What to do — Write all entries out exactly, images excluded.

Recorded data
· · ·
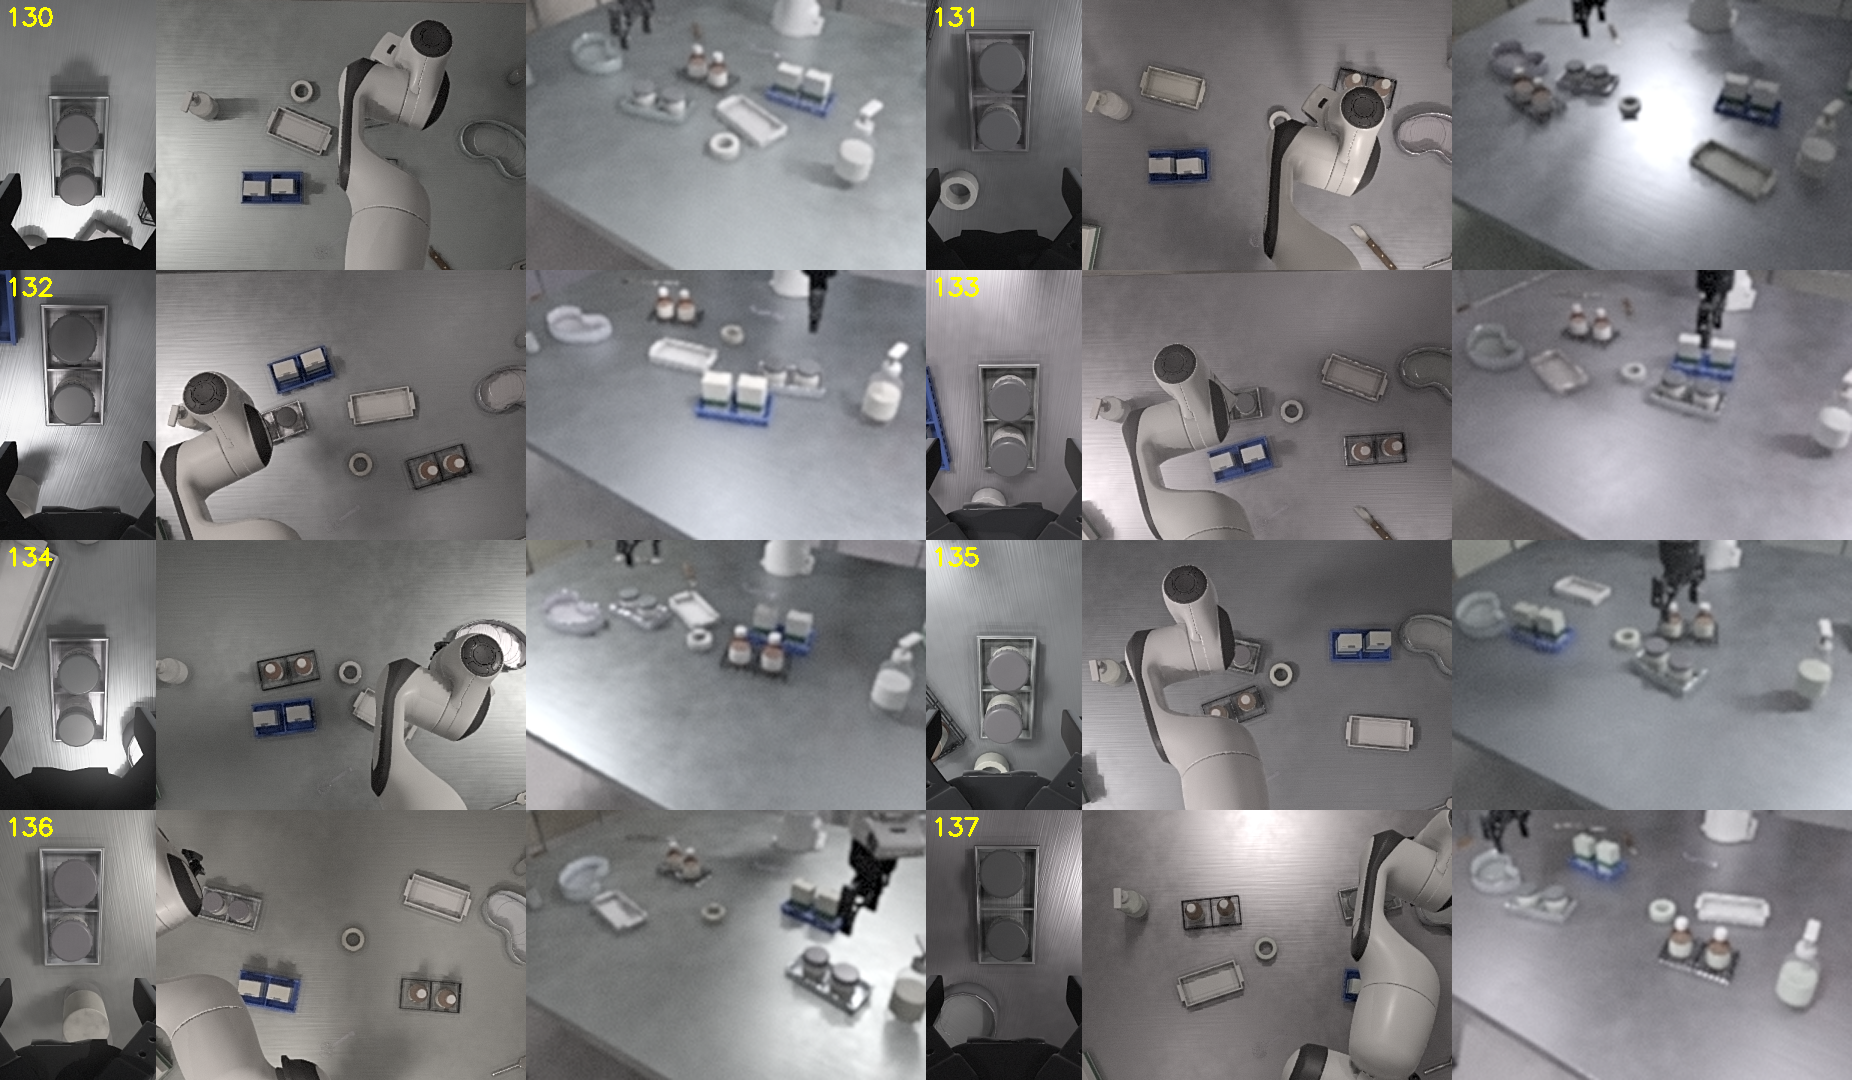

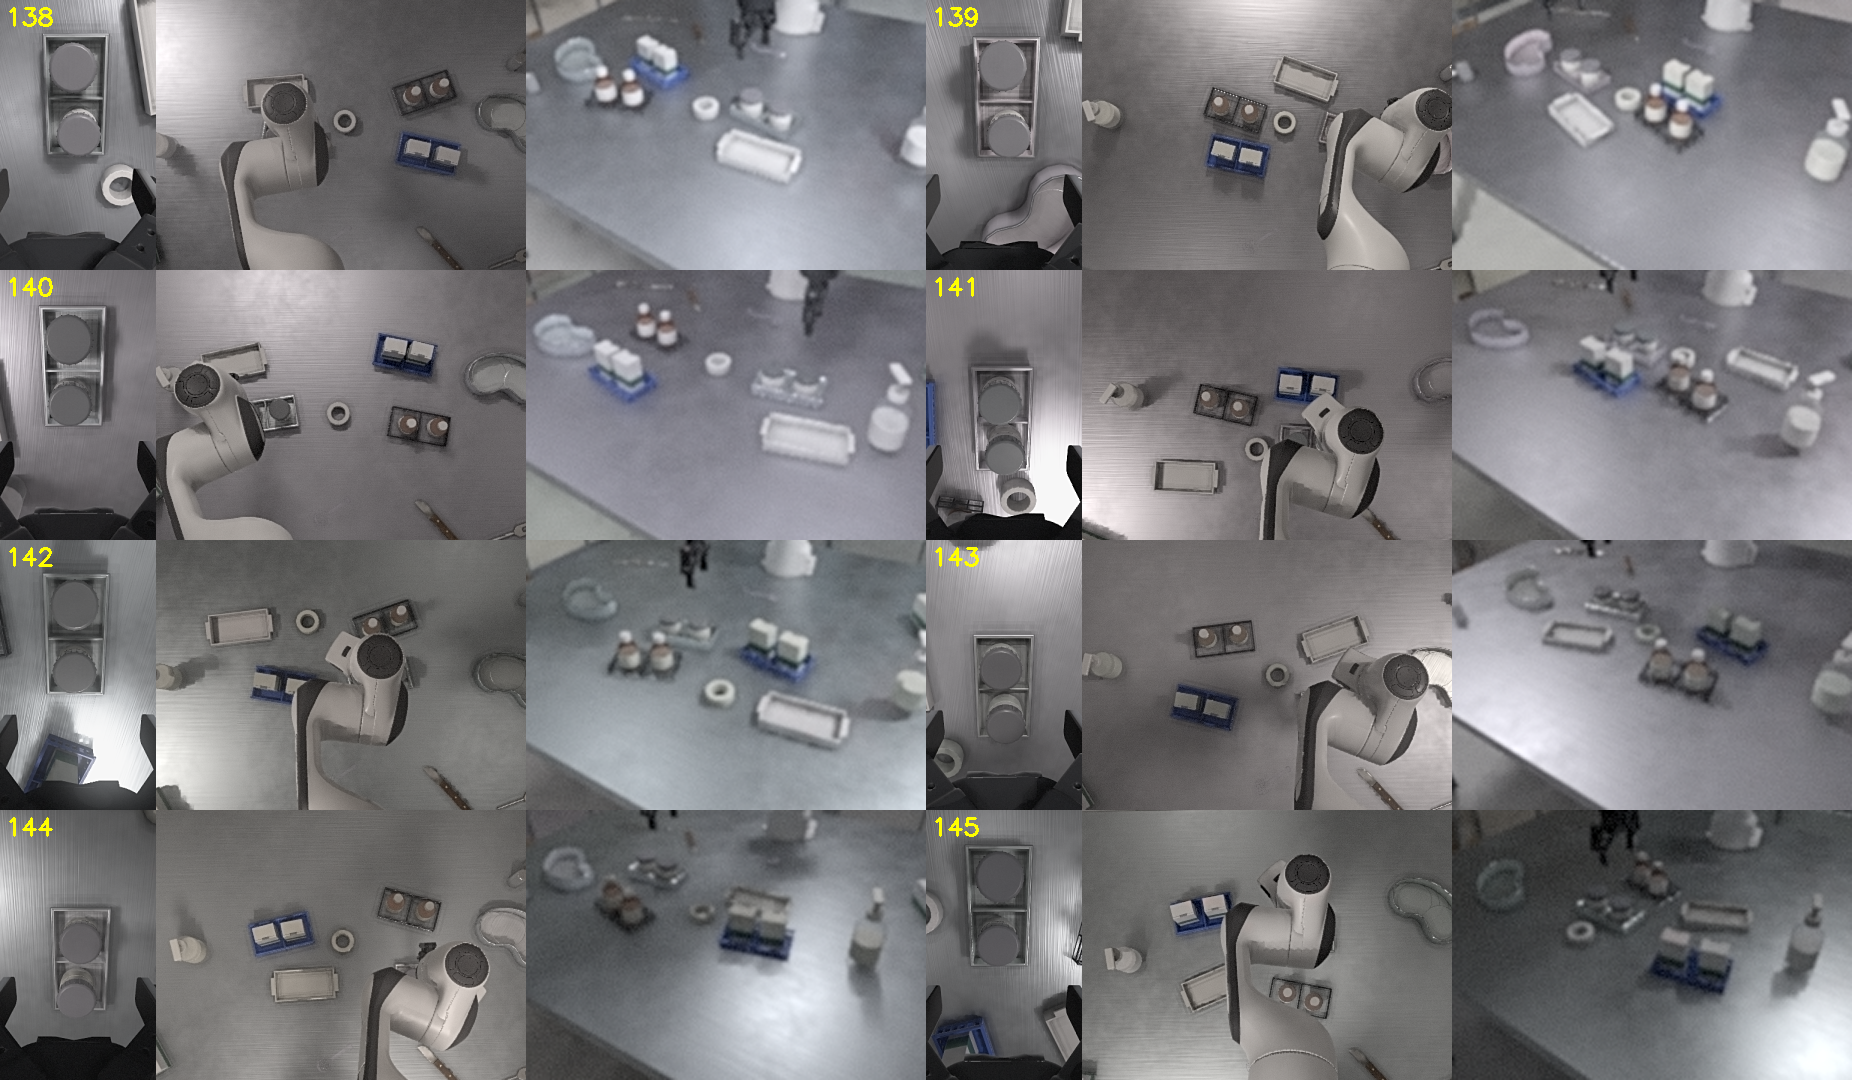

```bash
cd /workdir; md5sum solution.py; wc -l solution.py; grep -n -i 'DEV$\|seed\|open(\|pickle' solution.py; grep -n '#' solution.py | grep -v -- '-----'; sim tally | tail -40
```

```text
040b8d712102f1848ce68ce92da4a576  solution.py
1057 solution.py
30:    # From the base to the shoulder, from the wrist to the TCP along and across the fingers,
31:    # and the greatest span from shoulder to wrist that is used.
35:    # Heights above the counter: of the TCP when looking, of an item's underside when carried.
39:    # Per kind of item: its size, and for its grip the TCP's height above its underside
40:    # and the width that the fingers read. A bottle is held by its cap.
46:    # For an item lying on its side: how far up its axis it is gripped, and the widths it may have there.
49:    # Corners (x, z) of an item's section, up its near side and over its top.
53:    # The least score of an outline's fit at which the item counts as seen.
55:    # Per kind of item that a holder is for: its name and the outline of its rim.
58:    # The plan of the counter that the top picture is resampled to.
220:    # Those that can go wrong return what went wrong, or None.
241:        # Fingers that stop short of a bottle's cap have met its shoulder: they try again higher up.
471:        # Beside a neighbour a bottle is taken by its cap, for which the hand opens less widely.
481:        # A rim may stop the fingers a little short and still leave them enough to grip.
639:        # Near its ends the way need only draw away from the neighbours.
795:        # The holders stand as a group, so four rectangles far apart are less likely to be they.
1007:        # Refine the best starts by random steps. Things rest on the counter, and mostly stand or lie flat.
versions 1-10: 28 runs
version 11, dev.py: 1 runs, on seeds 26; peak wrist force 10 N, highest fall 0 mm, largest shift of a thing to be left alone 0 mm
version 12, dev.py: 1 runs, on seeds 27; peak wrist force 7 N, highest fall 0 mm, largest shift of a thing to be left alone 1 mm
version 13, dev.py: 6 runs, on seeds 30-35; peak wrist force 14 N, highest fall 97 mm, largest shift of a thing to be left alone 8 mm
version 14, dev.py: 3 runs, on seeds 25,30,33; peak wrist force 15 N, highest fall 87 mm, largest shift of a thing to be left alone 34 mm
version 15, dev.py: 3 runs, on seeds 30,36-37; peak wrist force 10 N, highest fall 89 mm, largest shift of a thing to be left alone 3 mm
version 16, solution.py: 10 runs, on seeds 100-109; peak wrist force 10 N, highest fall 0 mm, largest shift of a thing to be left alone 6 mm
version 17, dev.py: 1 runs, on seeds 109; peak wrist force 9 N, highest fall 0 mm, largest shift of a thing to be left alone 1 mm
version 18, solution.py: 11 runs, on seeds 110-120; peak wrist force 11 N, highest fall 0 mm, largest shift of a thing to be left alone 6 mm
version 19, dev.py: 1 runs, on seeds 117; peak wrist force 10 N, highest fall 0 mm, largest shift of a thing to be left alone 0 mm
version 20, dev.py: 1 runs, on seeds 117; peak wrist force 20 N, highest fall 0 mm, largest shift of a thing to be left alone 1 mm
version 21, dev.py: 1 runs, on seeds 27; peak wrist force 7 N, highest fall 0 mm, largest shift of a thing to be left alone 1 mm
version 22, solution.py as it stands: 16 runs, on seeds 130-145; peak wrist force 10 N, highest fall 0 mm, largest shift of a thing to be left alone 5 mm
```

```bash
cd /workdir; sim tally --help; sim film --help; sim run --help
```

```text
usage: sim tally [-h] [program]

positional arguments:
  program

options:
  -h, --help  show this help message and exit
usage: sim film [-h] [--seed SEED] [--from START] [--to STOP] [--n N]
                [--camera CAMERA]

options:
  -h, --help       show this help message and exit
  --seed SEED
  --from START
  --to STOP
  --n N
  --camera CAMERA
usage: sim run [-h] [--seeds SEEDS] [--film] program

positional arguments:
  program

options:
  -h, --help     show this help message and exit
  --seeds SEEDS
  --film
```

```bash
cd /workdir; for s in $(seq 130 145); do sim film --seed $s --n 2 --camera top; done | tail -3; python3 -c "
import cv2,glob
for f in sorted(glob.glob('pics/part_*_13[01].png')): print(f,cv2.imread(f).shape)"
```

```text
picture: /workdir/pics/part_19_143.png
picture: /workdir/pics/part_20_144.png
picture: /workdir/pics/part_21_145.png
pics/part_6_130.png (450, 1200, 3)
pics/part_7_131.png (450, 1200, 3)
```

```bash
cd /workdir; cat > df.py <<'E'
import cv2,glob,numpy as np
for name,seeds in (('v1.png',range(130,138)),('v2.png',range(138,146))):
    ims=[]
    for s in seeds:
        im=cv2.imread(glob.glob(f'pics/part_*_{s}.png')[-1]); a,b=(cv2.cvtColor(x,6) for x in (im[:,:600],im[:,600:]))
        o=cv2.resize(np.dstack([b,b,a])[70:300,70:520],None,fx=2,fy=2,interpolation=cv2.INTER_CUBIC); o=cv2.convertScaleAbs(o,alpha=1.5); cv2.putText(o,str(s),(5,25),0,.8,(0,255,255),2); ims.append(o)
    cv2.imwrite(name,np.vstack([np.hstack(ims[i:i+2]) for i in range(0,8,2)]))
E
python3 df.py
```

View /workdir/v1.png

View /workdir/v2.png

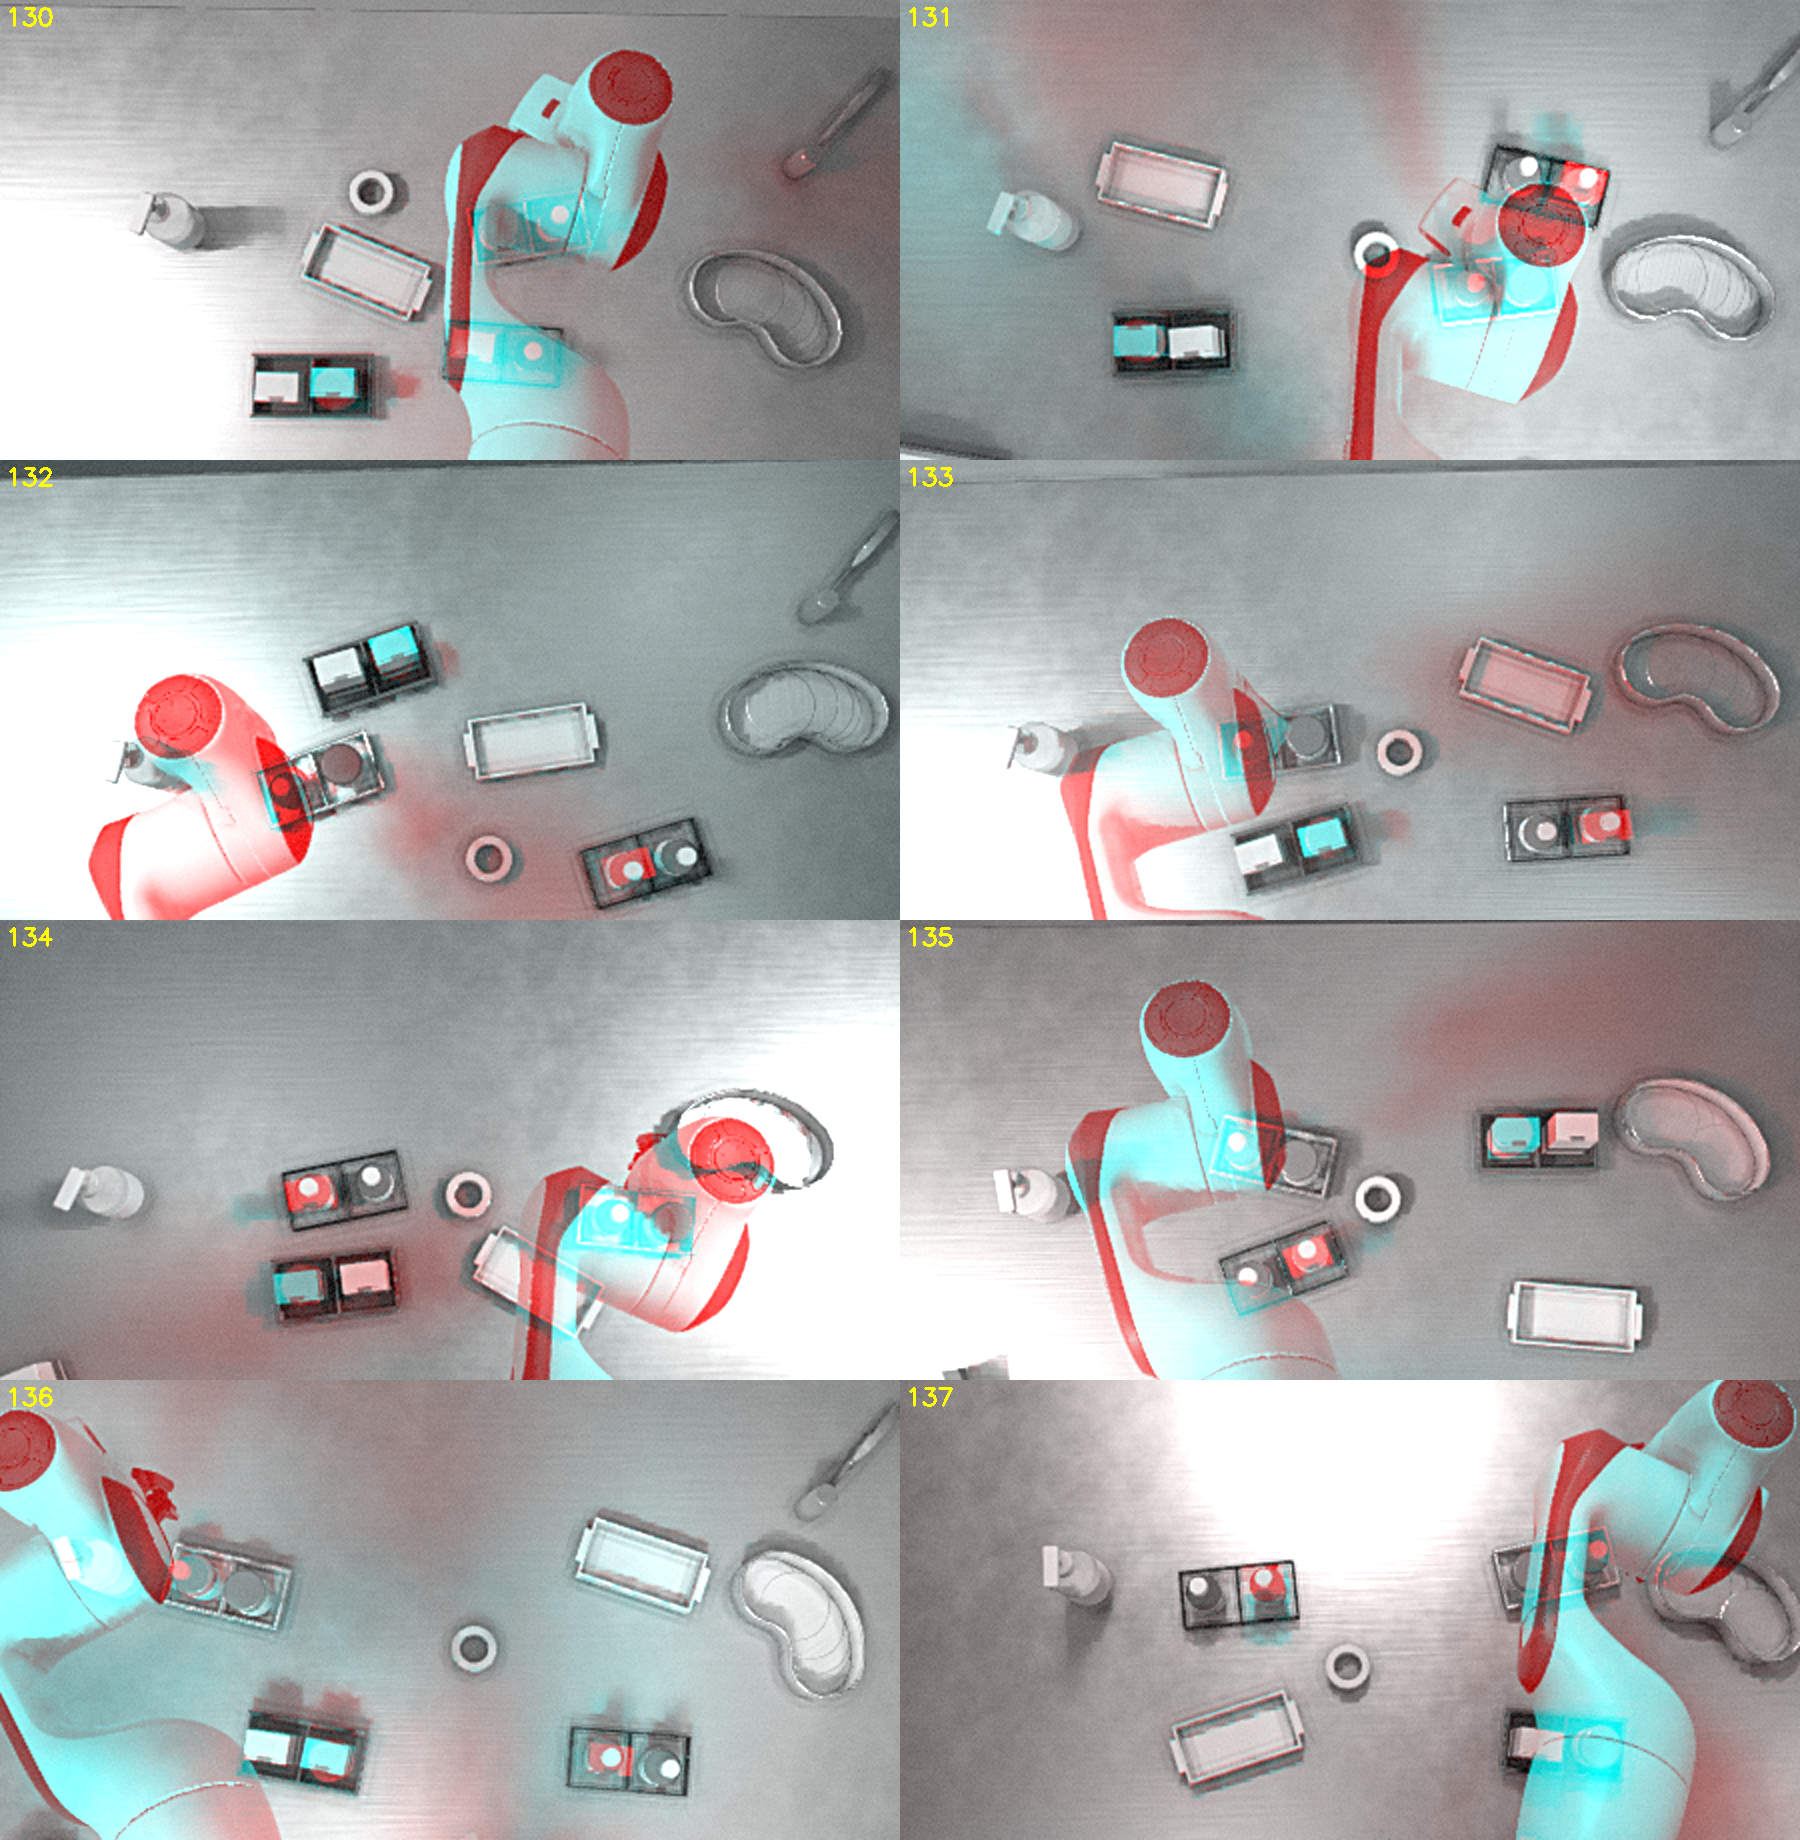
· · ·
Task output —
```bash
cd /workdir; md5sum solution.py; wc -l solution.py; grep -n -i 'DEV$\|seed\|open(\|pickle' solution.py; grep -n '#' solution.py | grep -v -- '-----'; sim tally | tail -40
```

```text
040b8d712102f1848ce68ce92da4a576  solution.py
1057 solution.py
30:    # From the base to the shoulder, from the wrist to the TCP along and across the fingers,
31:    # and the greatest span from shoulder to wrist that is used.
35:    # Heights above the counter: of the TCP when looking, of an item's underside when carried.
39:    # Per kind of item: its size, and for its grip the TCP's height above its underside
40:    # and the width that the fingers read. A bottle is held by its cap.
46:    # For an item lying on its side: how far up its axis it is gripped, and the widths it may have there.
49:    # Corners (x, z) of an item's section, up its near side and over its top.
53:    # The least score of an outline's fit at which the item counts as seen.
55:    # Per kind of item that a holder is for: its name and the outline of its rim.
58:    # The plan of the counter that the top picture is resampled to.
220:    # Those that can go wrong return what went wrong, or None.
241:        # Fingers that stop short of a bottle's cap have met its shoulder: they try again higher up.
471:        # Beside a neighbour a bottle is taken by its cap, for which the hand opens less widely.
481:        # A rim may stop the fingers a little short and still leave them enough to grip.
639:        # Near its ends the way need only draw away from the neighbours.
795:        # The holders stand as a group, so four rectangles far apart are less likely to be they.
1007:        # Refine the best starts by random steps. Things rest on the counter, and mostly stand or lie flat.
versions 1-10: 28 runs
version 11, dev.py: 1 runs, on seeds 26; peak wrist force 10 N, highest fall 0 mm, largest shift of a thing to be left alone 0 mm
version 12, dev.py: 1 runs, on seeds 27; peak wrist force 7 N, highest fall 0 mm, largest shift of a thing to be left alone 1 mm
version 13, dev.py: 6 runs, on seeds 30-35; peak wrist force 14 N, highest fall 97 mm, largest shift of a thing to be left alone 8 mm
version 14, dev.py: 3 runs, on seeds 25,30,33; peak wrist force 15 N, highest fall 87 mm, largest shift of a thing to be left alone 34 mm
version 15, dev.py: 3 runs, on seeds 30,36-37; peak wrist force 10 N, highest fall 89 mm, largest shift of a thing to be left alone 3 mm
version 16, solution.py: 10 runs, on seeds 100-109; peak wrist force 10 N, highest fall 0 mm, largest shift of a thing to be left alone 6 mm
version 17, dev.py: 1 runs, on seeds 109; peak wrist force 9 N, highest fall 0 mm, largest shift of a thing to be left alone 1 mm
version 18, solution.py: 11 runs, on seeds 110-120; peak wrist force 11 N, highest fall 0 mm, largest shift of a thing to be left alone 6 mm
version 19, dev.py: 1 runs, on seeds 117; peak wrist force 10 N, highest fall 0 mm, largest shift of a thing to be left alone 0 mm
version 20, dev.py: 1 runs, on seeds 117; peak wrist force 20 N, highest fall 0 mm, largest shift of a thing to be left alone 1 mm
version 21, dev.py: 1 runs, on seeds 27; peak wrist force 7 N, highest fall 0 mm, largest shift of a thing to be left alone 1 mm
version 22, solution.py as it stands: 16 runs, on seeds 130-145; peak wrist force 10 N, highest fall 0 mm, largest shift of a thing to be left alone 5 mm
```

```bash
cd /workdir; sim tally --help; sim film --help; sim run --help
```

```text
usage: sim tally [-h] [program]

positional arguments:
  program

options:
  -h, --help  show this help message and exit
usage: sim film [-h] [--seed SEED] [--from START] [--to STOP] [--n N]
                [--camera CAMERA]

options:
  -h, --help       show this help message and exit
  --seed SEED
  --from START
  --to STOP
  --n N
  --camera CAMERA
usage: sim run [-h] [--seeds SEEDS] [--film] program

positional arguments:
  program

options:
  -h, --help     show this help message and exit
  --seeds SEEDS
  --film
```

```bash
cd /workdir; for s in $(seq 130 145); do sim film --seed $s --n 2 --camera top; done | tail -3; python3 -c "
import cv2,glob
for f in sorted(glob.glob('pics/part_*_13[01].png')): print(f,cv2.imread(f).shape)"
```

```text
picture: /workdir/pics/part_19_143.png
picture: /workdir/pics/part_20_144.png
picture: /workdir/pics/part_21_145.png
pics/part_6_130.png (450, 1200, 3)
pics/part_7_131.png (450, 1200, 3)
```

```bash
cd /workdir; cat > df.py <<'E'
import cv2,glob,numpy as np
for name,seeds in (('v1.png',range(130,138)),('v2.png',range(138,146))):
    ims=[]
    for s in seeds:
        im=cv2.imread(glob.glob(f'pics/part_*_{s}.png')[-1]); a,b=(cv2.cvtColor(x,6) for x in (im[:,:600],im[:,600:]))
        o=cv2.resize(np.dstack([b,b,a])[70:300,70:520],None,fx=2,fy=2,interpolation=cv2.INTER_CUBIC); o=cv2.convertScaleAbs(o,alpha=1.5); cv2.putText(o,str(s),(5,25),0,.8,(0,255,255),2); ims.append(o)
    cv2.imwrite(name,np.vstack([np.hstack(ims[i:i+2]) for i in range(0,8,2)]))
E
python3 df.py
```

View /workdir/v1.png

View /workdir/v2.png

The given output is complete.